Inflammatory response has been a hot issue of biological research. There are IL-1, IL-2 and IL-17 signaling pathway in the inflammatory response, and among them, IL – 1 signaling pathway is particularly important. Interleukin-1 (IL-1) is a pro-inflammatory cytokine that signals primarily through the type 1 IL-1 receptor (IL-1R1). The activities of IL-1 include induction of fever, expression of vascular adhesion molecules, and roles in arthritis and septic shock. The inflammatory activities of IL-1 are partially derived by transcriptionally inducing expression of cytokines such as TNF-alpha and interferons, as well as inducing the expression of other inflammation-related genes. There are two forms of IL-1 encoded by distinct genes, IL-1 alpha and IL-1 beta. IL-1 beta is produced as a 269 amino acid precursor that is cleaved by IL-1beta converting enzyme (ICE) to the active IL-1 beta form that is secreted. IL-1 signaling is opposed by the naturally occurring peptide IL-1 receptor antagonist which is a therapeutic agent for the treatment of arthritis.The type 1 IL-1 receptor protein binds IL-1 beta but requires the IL-1 receptor accessory protein (IL-1RAcP) to transduce a signal. IL-1 binding cause’s activation of two kinases, IRAK-1 and IRAK-2, associated with the IL-1 receptor complex. IRAK-1 (IL-1 Receptor Associated Kinase) activates and recruits TRAF6 to the IL-1 receptor complex. TRAF6 activates two pathways, one leading to NF-kB activation and another leading to c-jun activation. The TRAF associated protein ECSIT leads to c-Jun activation through the Map kinase/JNK signaling system. TRAF6 also signals through the TAB1/TAK1 kinases to trigger the degradation of I-kB, and activation of NF-kB. The IL-1 signaling cascade represents a highly conserved response to pathogens through evolution, with homologs in insects and even in plants. The signal transduction cascade utilized by IL-1 receptor is similar to that of TNF, resulting in NF-kB activation, and is most similar to that of the Toll-like receptors that also participate in inflammatory signaling responses to pathogen components like endotoxin (see Toll-like receptor pathway)[3].

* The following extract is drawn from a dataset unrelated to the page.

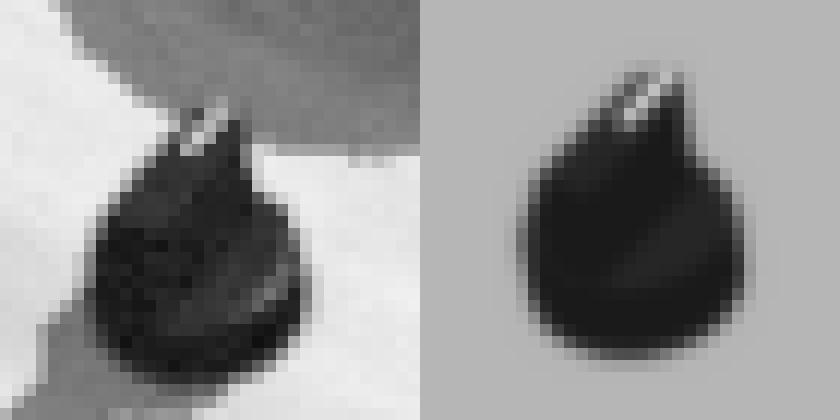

KareBay™ Biochem has developed and continuously expands upon a comprehensive list of small molecule inhibitors, relevant to multiple channels and active sites critical to biological processes. KareBay Biochem has many IL-1 signaling pathway inhibitors; if you want to research inflammatory response, KareBay Biochem can help you.

References

[1] Norris PC, Gosselin D, Reichart D, Glass CK, Dennis EA. Proc Natl Acad Sci U S A. 2014 Aug 19. pii: 201404372.

[2] Al-Alawi M, Buchanan P, Verriere V, Higgins G, McCabe O, Costello RW, McNally P, Urbach V, Harvey BJ.Physiol Rep. 2014 Aug 7;2(8). pii: e12093. doi:10.14814/phy2.12093. Print 2014 Aug 1.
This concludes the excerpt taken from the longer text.